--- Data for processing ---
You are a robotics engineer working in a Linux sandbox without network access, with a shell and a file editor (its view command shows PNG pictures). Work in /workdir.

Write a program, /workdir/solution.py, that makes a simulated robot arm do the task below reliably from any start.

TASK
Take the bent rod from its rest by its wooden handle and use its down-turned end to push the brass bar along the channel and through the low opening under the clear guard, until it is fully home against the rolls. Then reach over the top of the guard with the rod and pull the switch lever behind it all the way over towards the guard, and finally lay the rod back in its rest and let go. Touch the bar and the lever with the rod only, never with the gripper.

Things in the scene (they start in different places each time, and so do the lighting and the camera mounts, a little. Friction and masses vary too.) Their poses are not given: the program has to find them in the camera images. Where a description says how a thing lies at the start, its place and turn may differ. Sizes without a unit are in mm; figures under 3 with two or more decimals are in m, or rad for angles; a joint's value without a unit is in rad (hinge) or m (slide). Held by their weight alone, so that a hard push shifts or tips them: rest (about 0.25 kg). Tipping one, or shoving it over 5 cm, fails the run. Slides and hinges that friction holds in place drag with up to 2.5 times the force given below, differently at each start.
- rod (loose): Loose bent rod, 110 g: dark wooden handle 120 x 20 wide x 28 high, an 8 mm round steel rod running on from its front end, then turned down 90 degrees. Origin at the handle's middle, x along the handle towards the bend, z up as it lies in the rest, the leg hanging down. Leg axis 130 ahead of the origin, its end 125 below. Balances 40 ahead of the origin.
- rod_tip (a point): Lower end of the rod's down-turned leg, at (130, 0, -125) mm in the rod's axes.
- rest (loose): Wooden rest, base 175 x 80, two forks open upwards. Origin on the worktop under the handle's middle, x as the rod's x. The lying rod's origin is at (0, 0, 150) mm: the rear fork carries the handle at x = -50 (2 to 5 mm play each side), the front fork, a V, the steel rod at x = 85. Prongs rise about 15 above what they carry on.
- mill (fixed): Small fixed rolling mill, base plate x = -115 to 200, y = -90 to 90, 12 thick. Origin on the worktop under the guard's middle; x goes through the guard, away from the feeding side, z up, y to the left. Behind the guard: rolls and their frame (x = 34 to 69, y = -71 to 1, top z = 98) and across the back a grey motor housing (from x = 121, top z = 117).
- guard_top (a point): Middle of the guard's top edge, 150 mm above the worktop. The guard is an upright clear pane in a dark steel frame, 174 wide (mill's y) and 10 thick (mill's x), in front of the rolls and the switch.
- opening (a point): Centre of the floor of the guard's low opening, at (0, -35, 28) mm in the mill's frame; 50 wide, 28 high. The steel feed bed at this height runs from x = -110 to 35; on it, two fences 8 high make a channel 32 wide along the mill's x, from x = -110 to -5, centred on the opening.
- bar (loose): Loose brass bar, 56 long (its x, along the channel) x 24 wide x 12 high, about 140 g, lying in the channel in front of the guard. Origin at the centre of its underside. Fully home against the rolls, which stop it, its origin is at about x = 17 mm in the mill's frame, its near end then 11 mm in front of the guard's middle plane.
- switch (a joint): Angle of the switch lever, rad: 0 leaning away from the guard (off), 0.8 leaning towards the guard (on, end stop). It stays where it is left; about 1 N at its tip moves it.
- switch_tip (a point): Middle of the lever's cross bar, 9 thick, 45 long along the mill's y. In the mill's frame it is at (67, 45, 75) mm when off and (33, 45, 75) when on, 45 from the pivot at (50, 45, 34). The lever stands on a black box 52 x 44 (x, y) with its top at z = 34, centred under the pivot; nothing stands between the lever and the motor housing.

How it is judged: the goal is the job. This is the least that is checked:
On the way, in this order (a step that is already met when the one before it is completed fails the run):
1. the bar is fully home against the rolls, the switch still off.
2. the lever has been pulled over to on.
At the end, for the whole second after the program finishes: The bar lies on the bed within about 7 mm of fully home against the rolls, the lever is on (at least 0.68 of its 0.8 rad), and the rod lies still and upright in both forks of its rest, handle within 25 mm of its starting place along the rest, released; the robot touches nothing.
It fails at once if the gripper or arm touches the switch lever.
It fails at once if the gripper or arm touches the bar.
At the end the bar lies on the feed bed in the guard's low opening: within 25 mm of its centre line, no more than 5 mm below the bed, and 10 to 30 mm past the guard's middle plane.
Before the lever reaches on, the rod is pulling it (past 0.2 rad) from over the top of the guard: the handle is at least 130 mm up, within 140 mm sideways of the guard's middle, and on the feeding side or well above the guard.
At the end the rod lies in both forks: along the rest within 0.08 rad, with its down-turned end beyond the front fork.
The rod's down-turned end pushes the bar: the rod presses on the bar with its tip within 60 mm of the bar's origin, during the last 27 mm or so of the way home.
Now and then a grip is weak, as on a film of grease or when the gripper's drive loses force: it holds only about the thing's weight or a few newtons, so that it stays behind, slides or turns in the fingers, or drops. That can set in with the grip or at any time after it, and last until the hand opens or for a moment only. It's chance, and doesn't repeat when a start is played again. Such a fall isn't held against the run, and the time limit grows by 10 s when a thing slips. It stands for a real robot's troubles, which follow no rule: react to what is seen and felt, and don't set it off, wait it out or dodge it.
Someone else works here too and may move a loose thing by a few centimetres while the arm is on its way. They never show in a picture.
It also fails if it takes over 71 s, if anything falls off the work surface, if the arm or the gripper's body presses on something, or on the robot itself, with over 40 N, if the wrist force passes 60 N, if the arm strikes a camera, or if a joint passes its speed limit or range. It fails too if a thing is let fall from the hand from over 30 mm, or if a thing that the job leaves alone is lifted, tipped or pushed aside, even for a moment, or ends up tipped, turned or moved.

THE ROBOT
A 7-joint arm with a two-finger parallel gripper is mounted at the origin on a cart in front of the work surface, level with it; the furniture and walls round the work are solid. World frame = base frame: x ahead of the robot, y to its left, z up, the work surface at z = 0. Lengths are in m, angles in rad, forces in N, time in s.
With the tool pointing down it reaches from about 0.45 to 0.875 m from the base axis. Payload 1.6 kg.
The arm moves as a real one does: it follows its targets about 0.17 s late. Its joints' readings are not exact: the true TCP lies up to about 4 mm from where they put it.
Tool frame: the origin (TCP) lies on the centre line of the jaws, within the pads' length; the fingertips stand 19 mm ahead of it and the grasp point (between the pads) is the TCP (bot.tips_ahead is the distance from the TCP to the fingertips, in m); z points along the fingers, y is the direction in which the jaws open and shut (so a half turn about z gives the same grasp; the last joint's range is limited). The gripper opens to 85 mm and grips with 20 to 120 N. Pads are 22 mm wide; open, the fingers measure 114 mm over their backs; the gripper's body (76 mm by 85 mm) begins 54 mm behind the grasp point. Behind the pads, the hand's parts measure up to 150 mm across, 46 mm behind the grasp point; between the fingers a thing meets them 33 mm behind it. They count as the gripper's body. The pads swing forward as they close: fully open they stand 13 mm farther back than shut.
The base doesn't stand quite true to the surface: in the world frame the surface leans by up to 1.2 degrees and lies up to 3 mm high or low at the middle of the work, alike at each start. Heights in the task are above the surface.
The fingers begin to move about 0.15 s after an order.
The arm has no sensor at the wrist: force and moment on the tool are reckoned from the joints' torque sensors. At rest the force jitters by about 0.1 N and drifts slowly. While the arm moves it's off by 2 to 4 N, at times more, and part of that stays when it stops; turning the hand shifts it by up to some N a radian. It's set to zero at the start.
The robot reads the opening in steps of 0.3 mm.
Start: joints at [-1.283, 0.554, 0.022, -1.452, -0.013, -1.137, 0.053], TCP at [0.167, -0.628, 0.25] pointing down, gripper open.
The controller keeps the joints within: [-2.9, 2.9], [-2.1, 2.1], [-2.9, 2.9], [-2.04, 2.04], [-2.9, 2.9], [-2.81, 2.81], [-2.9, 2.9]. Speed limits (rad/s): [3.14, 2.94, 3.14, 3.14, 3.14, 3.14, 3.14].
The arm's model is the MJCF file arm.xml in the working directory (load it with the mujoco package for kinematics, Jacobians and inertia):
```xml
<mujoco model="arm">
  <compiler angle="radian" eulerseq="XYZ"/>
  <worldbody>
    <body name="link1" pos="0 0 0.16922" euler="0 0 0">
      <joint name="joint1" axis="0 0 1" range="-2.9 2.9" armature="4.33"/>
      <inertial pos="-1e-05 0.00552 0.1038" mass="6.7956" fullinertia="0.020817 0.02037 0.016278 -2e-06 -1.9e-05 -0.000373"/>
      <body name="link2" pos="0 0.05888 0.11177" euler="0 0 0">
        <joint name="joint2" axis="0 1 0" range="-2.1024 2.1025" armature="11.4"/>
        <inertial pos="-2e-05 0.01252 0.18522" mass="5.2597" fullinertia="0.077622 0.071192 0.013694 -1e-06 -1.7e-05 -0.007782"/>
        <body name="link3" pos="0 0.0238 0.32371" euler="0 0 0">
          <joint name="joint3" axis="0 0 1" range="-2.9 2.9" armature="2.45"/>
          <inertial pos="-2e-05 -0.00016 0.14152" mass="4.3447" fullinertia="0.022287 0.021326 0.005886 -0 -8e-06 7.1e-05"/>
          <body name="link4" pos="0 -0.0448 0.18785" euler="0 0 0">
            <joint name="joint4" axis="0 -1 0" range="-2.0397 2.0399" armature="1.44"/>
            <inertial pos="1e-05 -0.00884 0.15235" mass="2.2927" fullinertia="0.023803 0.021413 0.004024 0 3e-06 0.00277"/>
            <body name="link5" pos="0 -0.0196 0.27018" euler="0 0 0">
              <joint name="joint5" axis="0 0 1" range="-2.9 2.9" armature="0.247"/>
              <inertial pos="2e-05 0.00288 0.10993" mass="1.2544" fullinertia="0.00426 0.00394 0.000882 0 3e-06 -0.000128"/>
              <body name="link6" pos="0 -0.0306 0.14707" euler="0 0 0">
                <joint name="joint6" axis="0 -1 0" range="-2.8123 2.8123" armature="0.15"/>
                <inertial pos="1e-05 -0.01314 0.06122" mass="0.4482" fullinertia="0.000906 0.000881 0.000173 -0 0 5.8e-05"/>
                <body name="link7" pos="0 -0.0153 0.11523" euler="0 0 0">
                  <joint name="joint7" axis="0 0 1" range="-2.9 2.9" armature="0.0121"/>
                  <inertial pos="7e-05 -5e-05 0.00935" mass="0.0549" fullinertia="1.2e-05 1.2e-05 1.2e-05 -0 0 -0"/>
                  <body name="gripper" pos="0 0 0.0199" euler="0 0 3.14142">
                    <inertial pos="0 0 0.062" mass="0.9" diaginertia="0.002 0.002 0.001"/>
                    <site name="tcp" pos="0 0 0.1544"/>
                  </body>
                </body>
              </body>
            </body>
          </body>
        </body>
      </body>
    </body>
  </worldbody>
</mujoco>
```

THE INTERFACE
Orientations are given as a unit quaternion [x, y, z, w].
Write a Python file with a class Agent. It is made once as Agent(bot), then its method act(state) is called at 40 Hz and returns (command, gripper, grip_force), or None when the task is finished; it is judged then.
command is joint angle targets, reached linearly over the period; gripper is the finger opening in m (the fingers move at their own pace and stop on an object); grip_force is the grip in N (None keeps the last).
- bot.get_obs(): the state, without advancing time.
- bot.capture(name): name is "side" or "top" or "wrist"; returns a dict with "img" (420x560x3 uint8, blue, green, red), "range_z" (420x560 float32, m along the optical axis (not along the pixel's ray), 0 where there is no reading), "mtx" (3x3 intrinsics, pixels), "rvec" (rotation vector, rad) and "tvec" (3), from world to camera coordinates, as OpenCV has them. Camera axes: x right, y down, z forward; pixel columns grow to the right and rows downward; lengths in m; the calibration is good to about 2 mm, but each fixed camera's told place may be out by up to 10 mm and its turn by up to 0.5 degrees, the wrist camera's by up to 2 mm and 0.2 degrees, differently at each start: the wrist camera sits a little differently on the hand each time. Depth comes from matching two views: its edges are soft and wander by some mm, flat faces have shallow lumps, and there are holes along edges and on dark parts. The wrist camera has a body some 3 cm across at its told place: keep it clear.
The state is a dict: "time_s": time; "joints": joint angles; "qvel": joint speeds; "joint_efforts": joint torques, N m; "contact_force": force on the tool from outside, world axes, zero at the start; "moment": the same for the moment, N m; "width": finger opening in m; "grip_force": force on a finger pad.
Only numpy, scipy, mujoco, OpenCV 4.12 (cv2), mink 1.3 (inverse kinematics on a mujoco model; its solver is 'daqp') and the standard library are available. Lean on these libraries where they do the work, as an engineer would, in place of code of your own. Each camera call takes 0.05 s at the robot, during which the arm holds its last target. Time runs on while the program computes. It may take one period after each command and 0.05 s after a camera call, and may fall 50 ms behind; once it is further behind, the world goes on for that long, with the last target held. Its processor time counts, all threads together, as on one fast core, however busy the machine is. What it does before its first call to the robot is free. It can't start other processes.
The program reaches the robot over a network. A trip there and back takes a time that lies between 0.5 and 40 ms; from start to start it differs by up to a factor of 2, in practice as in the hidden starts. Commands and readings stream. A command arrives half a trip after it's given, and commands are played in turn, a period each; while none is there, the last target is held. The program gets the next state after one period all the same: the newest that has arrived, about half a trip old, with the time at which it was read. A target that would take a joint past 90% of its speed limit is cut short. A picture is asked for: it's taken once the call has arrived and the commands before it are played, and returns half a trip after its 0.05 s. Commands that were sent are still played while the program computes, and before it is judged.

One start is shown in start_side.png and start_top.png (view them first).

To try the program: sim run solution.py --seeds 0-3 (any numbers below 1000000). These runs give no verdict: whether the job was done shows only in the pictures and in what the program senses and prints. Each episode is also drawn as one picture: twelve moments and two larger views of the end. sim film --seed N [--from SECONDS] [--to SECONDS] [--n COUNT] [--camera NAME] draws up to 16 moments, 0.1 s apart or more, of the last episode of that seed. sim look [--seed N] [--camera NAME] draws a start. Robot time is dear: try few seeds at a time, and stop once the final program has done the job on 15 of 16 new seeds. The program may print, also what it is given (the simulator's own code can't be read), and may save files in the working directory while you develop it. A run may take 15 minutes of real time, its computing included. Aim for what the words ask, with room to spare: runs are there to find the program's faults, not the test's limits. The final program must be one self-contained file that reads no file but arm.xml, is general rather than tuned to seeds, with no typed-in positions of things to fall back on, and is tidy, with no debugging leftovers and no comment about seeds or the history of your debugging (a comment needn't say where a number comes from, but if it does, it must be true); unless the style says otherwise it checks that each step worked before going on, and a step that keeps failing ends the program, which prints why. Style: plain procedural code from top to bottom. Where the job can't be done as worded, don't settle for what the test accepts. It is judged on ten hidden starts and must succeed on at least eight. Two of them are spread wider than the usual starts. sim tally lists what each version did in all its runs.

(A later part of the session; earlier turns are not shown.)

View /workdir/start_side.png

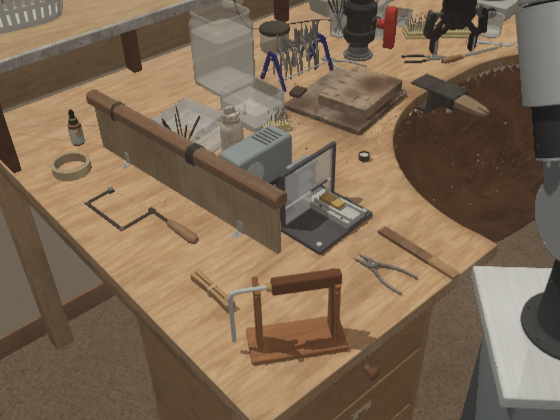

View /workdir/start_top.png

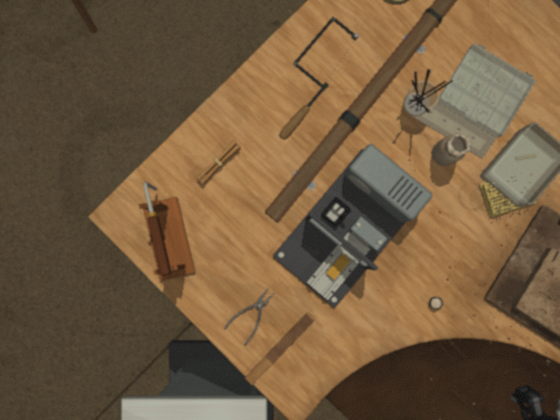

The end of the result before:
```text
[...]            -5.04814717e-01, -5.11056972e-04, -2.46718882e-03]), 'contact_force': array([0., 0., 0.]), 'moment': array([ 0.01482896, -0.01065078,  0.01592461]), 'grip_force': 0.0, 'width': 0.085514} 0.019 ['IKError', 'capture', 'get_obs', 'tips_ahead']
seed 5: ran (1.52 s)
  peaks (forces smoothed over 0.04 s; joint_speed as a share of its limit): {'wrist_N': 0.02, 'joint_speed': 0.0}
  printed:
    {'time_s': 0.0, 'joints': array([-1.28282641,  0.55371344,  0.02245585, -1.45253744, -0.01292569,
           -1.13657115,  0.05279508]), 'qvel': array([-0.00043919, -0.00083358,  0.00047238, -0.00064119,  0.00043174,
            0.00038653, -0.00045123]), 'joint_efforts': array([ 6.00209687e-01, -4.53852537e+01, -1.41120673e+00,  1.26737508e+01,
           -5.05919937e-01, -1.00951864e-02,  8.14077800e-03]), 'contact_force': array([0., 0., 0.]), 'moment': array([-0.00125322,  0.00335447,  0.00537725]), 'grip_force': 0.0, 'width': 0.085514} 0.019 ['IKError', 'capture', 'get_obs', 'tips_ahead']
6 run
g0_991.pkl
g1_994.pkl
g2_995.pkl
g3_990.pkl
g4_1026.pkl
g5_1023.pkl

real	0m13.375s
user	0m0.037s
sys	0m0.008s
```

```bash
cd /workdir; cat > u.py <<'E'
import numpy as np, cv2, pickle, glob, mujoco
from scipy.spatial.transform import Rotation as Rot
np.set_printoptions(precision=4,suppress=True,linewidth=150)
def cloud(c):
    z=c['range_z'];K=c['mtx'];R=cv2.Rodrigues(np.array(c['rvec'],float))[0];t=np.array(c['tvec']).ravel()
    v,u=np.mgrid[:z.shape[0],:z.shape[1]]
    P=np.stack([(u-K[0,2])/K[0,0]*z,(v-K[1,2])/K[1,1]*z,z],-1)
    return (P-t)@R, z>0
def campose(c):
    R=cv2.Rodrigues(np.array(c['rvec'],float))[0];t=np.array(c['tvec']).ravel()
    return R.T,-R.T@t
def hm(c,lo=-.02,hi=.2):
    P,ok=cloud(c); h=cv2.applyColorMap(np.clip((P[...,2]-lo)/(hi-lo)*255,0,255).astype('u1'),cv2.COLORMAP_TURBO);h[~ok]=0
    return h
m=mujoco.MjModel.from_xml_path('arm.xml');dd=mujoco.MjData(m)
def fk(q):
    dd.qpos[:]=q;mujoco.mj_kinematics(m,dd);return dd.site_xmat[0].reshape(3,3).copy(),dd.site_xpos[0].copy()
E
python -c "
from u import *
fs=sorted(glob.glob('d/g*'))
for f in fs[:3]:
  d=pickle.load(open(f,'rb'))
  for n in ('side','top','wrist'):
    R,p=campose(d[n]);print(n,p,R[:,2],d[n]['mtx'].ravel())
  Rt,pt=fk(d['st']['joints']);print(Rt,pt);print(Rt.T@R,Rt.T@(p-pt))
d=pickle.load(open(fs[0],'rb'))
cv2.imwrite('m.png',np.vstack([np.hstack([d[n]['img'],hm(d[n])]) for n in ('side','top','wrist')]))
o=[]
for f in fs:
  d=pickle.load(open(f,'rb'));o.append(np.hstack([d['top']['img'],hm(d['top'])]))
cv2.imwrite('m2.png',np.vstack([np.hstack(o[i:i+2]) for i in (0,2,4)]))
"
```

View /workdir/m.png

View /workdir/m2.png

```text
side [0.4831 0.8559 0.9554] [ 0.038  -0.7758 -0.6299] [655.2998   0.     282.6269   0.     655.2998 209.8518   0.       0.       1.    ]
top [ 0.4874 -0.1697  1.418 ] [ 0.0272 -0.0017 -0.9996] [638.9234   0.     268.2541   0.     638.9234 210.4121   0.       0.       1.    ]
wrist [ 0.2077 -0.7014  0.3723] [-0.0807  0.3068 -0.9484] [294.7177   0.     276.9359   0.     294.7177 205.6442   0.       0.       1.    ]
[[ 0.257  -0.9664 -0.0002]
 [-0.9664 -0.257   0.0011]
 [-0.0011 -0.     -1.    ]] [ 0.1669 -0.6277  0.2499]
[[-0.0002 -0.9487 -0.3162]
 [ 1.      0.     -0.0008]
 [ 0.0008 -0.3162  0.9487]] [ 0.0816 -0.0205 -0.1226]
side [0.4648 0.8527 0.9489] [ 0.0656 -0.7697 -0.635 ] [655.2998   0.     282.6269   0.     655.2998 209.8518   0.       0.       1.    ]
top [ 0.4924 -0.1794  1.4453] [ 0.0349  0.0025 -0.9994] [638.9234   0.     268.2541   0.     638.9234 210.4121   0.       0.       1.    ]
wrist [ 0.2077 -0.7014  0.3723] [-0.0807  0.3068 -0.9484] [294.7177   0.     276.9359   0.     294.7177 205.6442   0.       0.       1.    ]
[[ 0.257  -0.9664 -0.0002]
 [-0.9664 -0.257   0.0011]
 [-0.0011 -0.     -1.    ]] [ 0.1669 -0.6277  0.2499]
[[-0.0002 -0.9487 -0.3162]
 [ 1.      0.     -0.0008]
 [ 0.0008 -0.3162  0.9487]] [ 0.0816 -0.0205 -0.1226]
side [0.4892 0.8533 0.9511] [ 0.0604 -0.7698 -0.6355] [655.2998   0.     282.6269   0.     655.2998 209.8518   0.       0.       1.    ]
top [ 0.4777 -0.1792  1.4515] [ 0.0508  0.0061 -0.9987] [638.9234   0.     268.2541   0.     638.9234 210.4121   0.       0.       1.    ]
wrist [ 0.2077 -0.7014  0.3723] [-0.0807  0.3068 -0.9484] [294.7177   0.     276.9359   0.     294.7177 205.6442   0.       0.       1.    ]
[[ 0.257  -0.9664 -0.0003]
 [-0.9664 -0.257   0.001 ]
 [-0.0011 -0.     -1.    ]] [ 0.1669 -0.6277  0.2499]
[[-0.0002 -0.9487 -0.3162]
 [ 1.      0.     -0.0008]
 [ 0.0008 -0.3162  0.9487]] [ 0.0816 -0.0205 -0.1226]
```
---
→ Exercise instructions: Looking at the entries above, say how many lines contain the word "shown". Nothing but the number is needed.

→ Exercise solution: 2